The managed Azure Blockchain Service offer will disappear… in favor of a successor that Microsoft is developing with ConsenSys, still on a Quorum basis.
Azure Blockchain Service is not going to last long. The managed offer, which has been in preview since it opened to the public two years ago, will bow out September 10th. We can no longer create registers, nor add members to existing networks.
How does Microsoft justify its decision? Mainly because of the lack of interest in the product. We had indeed been able to feel a certain disaffection lately. In particular when reading the technical forums : a single subject launched since the beginning of the year. The latest public announcements of the American group were also starting to go up. The same goes for the updates of the development kit.

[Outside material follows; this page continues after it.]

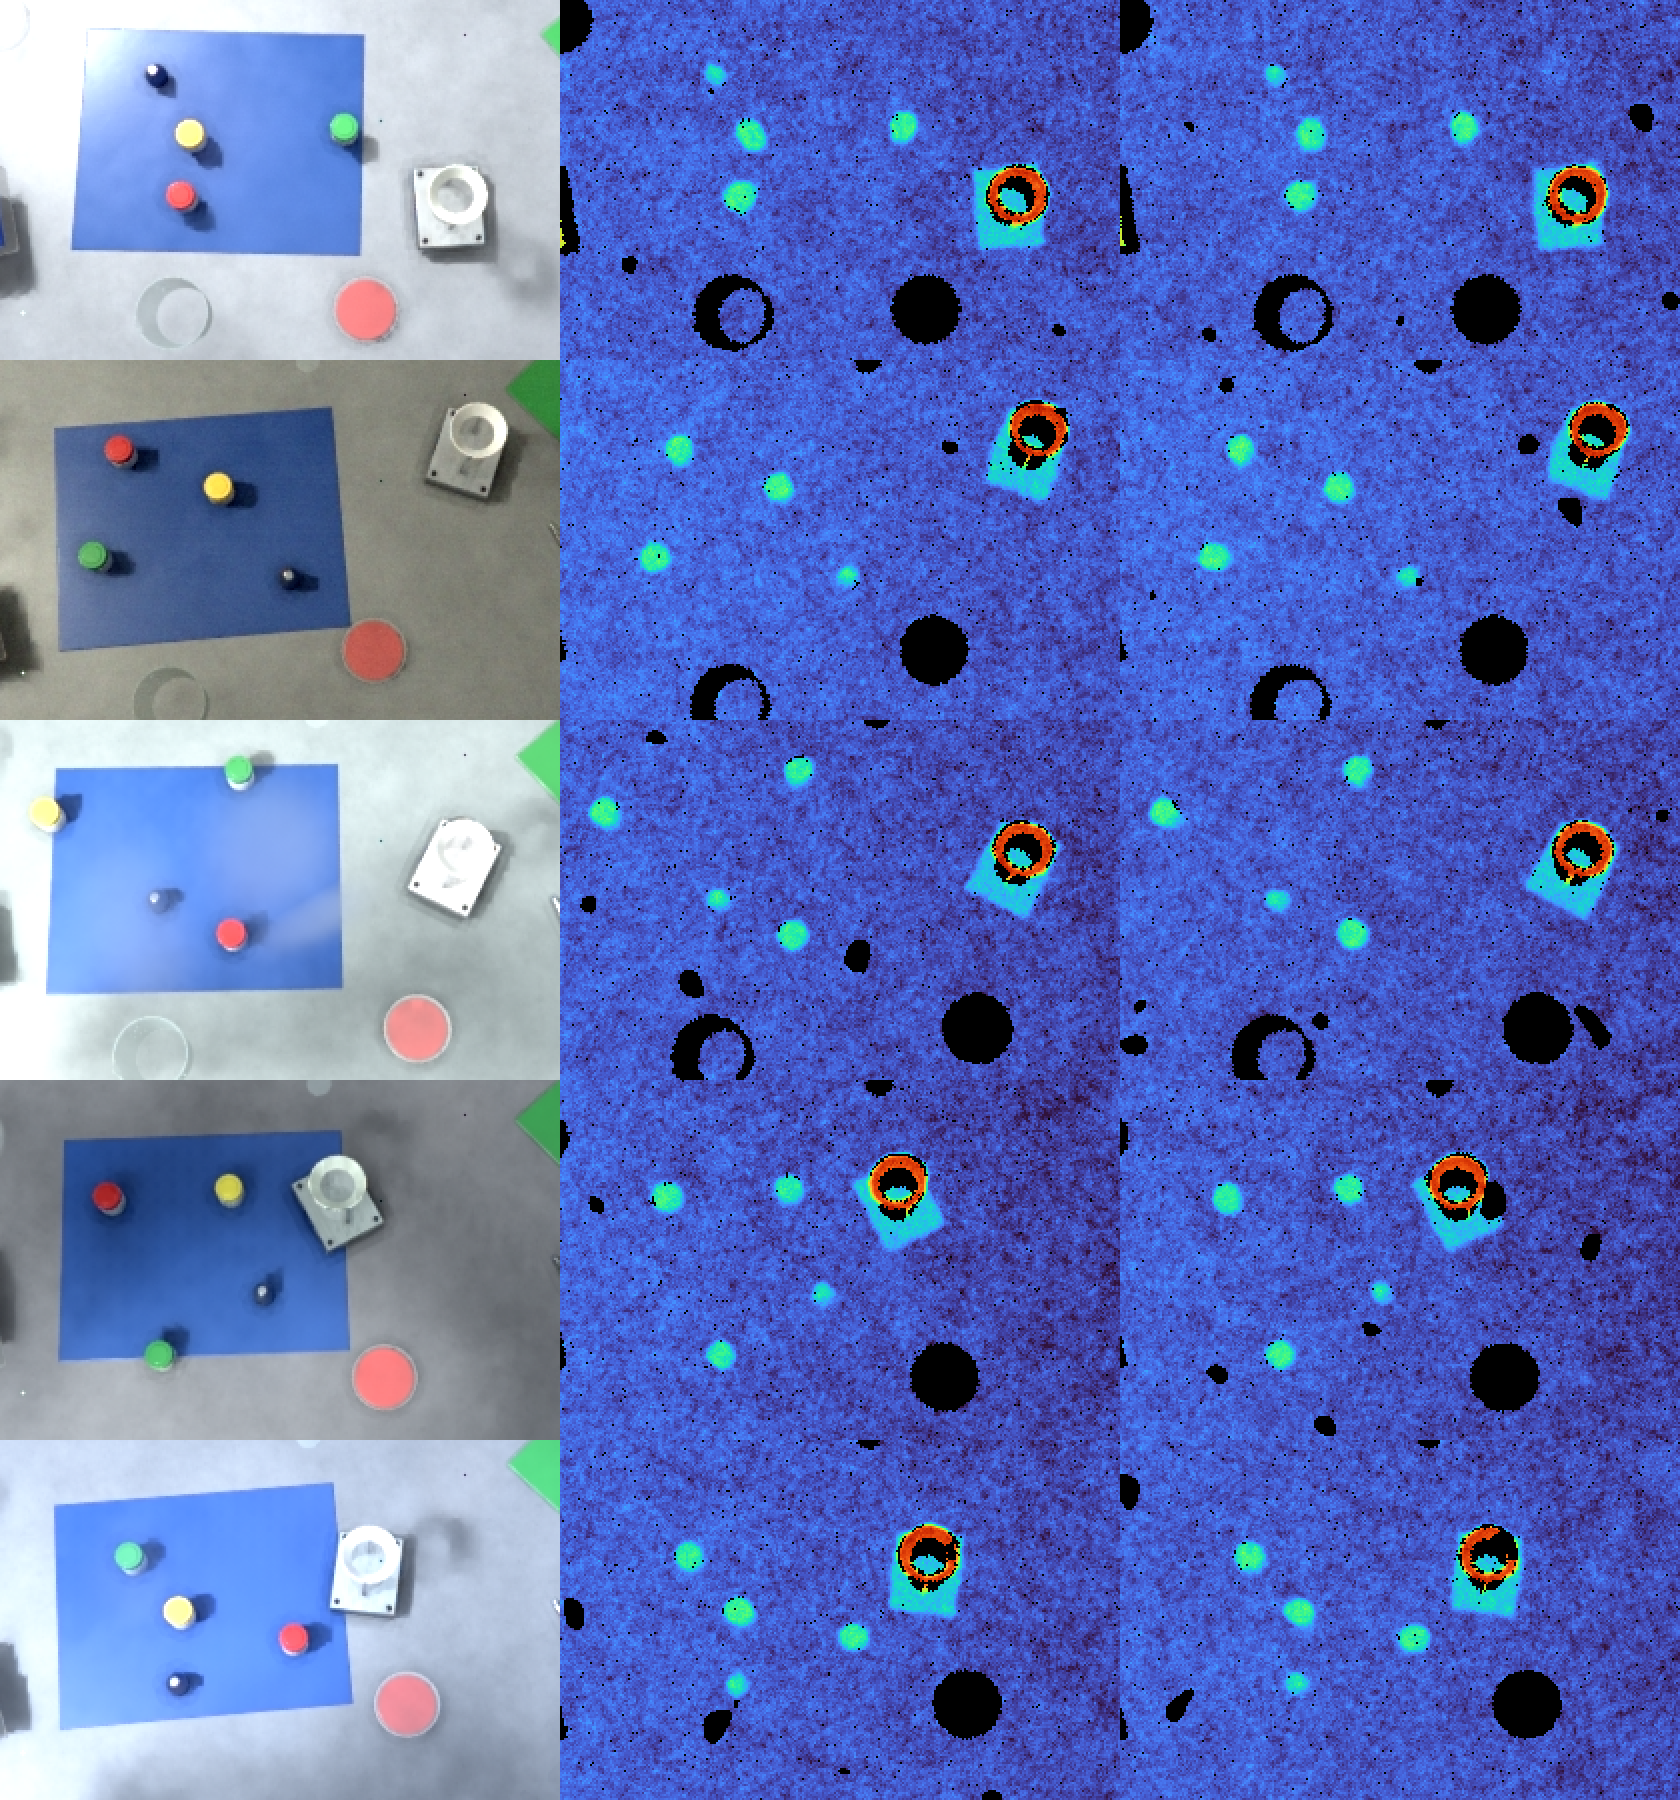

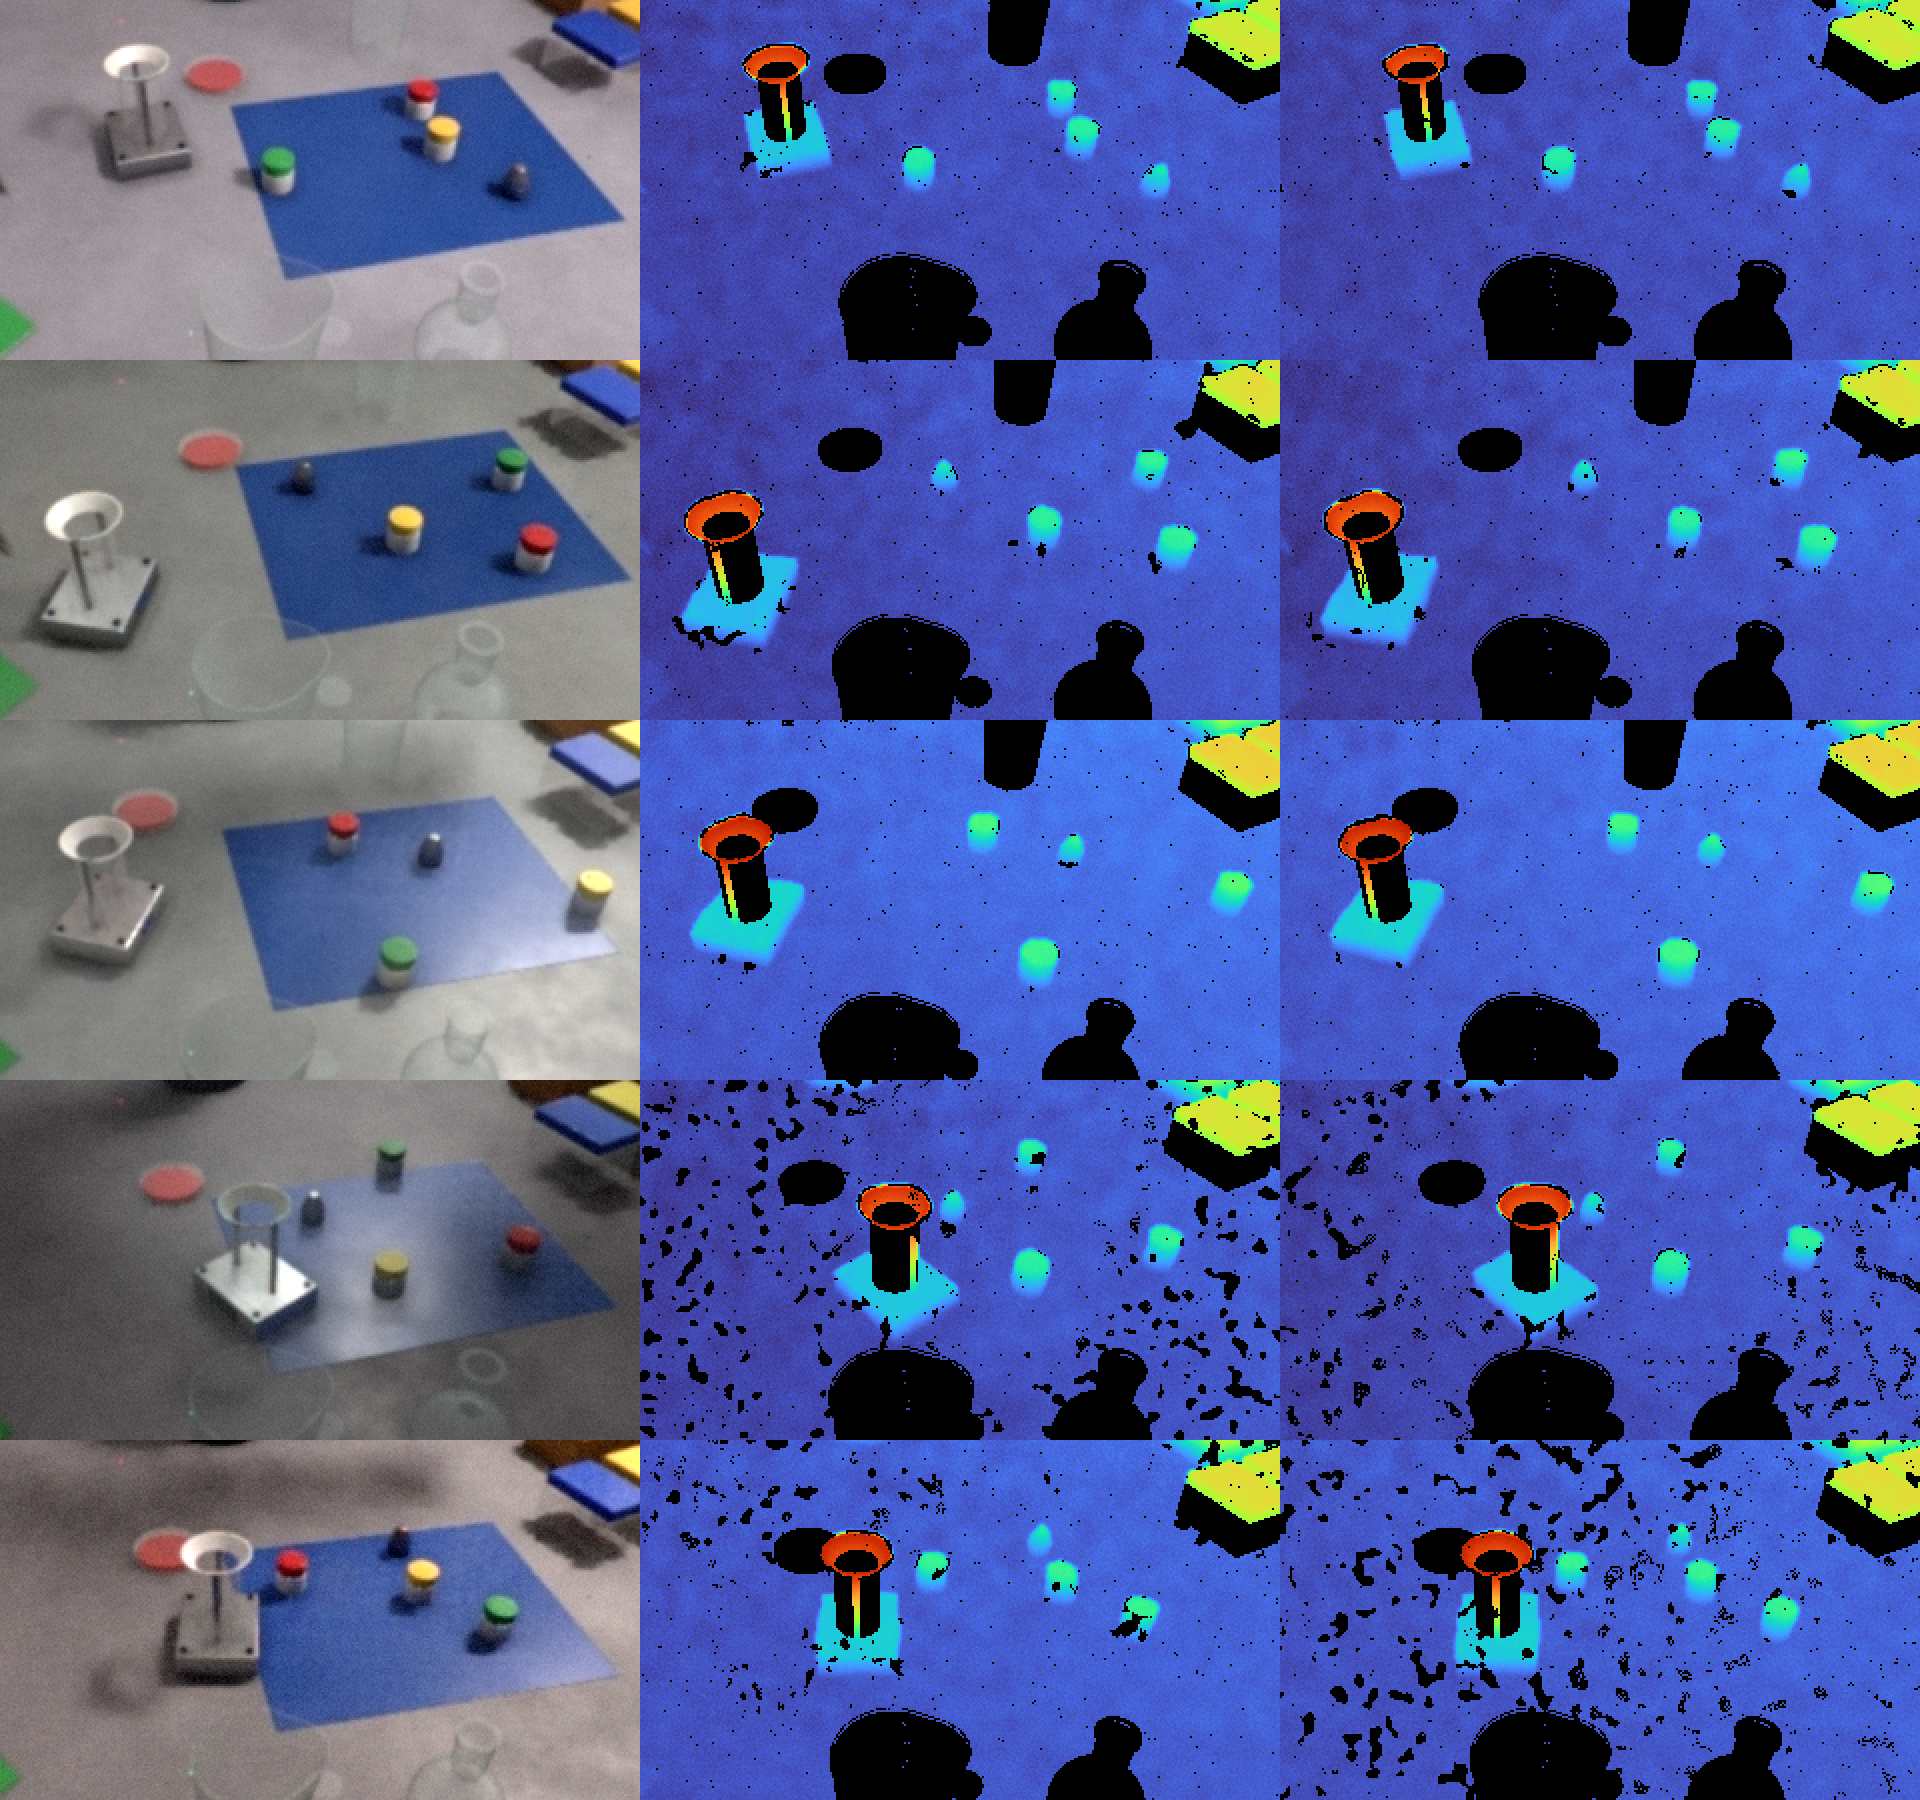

This disappearance should not leave a vacuum. Microsoft has paved the way for a successor. Still on Azure. And still based on Quorum, but in another, more functional implementation. In this case, that of ConsenSys, which controls the development of the protocol.
Microsoft had already partnered with ConsenSys to integrate its first “blockchain as a service” bricks on Azure. It was in 2015. Not on the basis of Quorum, which we weren’t going to start talking about than a year later, but from Ethereum. With the promise of being able to deploy (semi) private blockchains.
Not much is known about the future offering, except that it will be called Quorum Blockchain Service. We are promised – obviously – a “smooth” migration, supporting guide. In practice, it will be necessary, among other things, to synchronize at the level of the consortia to export the data. We can also wonder to what extent we will find, at launch, the same junctions as those which currently exist between Azure Blockchain Service and the rest of the Microsoft cloud.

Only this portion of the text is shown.